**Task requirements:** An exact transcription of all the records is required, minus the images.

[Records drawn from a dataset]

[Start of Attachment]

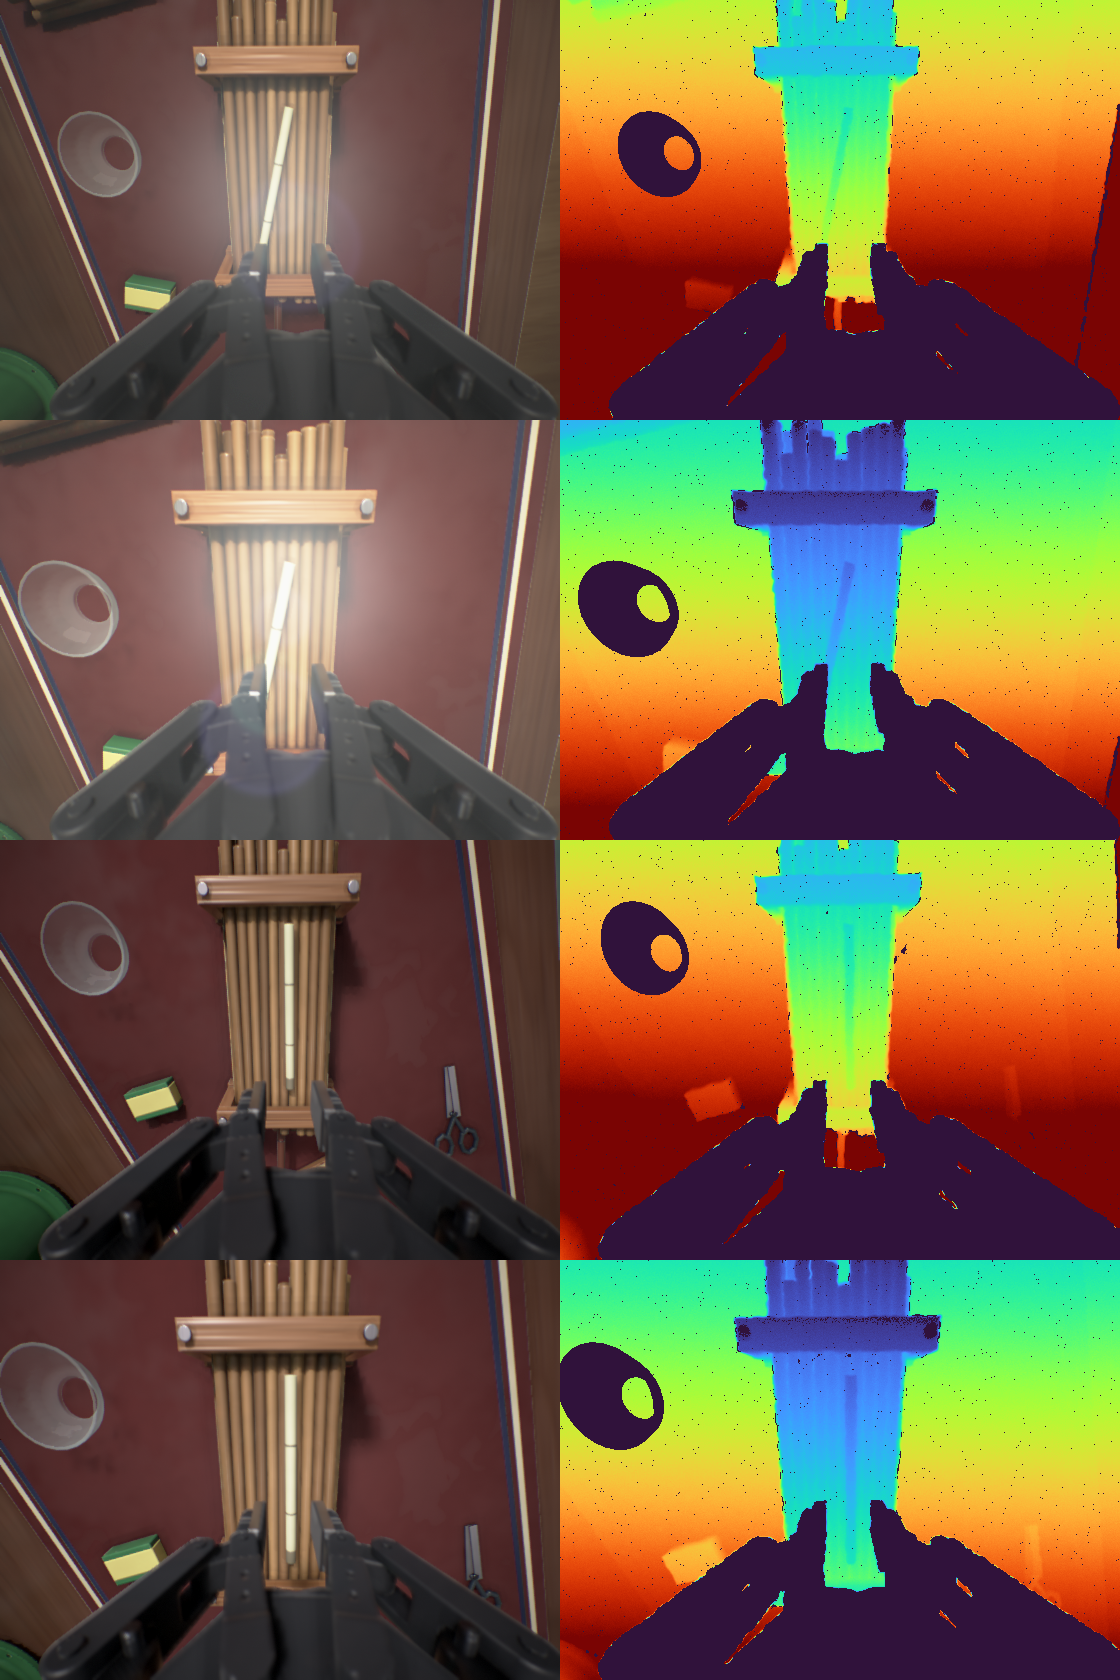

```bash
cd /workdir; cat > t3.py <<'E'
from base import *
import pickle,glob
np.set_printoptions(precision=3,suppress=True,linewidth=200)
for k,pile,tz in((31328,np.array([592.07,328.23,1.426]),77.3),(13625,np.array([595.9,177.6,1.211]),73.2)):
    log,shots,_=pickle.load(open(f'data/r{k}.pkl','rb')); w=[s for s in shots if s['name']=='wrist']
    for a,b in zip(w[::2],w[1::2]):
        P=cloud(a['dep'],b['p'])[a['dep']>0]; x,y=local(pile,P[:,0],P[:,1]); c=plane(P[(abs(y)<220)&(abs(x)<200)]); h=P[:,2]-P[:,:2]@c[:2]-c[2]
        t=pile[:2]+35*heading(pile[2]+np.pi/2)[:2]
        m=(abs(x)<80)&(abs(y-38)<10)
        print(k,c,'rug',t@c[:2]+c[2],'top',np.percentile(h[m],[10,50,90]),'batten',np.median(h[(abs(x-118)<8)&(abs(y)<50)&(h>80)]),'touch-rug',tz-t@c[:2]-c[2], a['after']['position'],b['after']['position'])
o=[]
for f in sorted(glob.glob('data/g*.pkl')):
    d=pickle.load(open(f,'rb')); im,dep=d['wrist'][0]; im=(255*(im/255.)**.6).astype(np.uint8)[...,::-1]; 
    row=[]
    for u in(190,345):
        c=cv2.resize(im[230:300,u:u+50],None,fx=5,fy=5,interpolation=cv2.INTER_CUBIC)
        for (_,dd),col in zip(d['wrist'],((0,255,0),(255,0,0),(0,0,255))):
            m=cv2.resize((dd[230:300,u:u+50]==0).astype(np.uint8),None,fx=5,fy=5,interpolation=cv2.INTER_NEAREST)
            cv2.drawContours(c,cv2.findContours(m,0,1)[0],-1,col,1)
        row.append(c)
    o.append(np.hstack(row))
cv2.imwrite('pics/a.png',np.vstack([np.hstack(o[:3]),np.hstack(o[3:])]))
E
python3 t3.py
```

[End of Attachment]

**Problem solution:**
```bash
cd /workdir; cat > t3.py <<'E'
from base import *
import pickle,glob
np.set_printoptions(precision=3,suppress=True,linewidth=200)
for k,pile,tz in((31328,np.array([592.07,328.23,1.426]),77.3),(13625,np.array([595.9,177.6,1.211]),73.2)):
    log,shots,_=pickle.load(open(f'data/r{k}.pkl','rb')); w=[s for s in shots if s['name']=='wrist']
    for a,b in zip(w[::2],w[1::2]):
        P=cloud(a['dep'],b['p'])[a['dep']>0]; x,y=local(pile,P[:,0],P[:,1]); c=plane(P[(abs(y)<220)&(abs(x)<200)]); h=P[:,2]-P[:,:2]@c[:2]-c[2]
        t=pile[:2]+35*heading(pile[2]+np.pi/2)[:2]
        m=(abs(x)<80)&(abs(y-38)<10)
        print(k,c,'rug',t@c[:2]+c[2],'top',np.percentile(h[m],[10,50,90]),'batten',np.median(h[(abs(x-118)<8)&(abs(y)<50)&(h>80)]),'touch-rug',tz-t@c[:2]-c[2], a['after']['position'],b['after']['position'])
o=[]
for f in sorted(glob.glob('data/g*.pkl')):
    d=pickle.load(open(f,'rb')); im,dep=d['wrist'][0]; im=(255*(im/255.)**.6).astype(np.uint8)[...,::-1]; 
    row=[]
    for u in(190,345):
        c=cv2.resize(im[230:300,u:u+50],None,fx=5,fy=5,interpolation=cv2.INTER_CUBIC)
        for (_,dd),col in zip(d['wrist'],((0,255,0),(255,0,0),(0,0,255))):
            m=cv2.resize((dd[230:300,u:u+50]==0).astype(np.uint8),None,fx=5,fy=5,interpolation=cv2.INTER_NEAREST)
            cv2.drawContours(c,cv2.findContours(m,0,1)[0],-1,col,1)
        row.append(c)
    o.append(np.hstack(row))
cv2.imwrite('pics/a.png',np.vstack([np.hstack(o[:3]),np.hstack(o[3:])]))
E
python3 t3.py
```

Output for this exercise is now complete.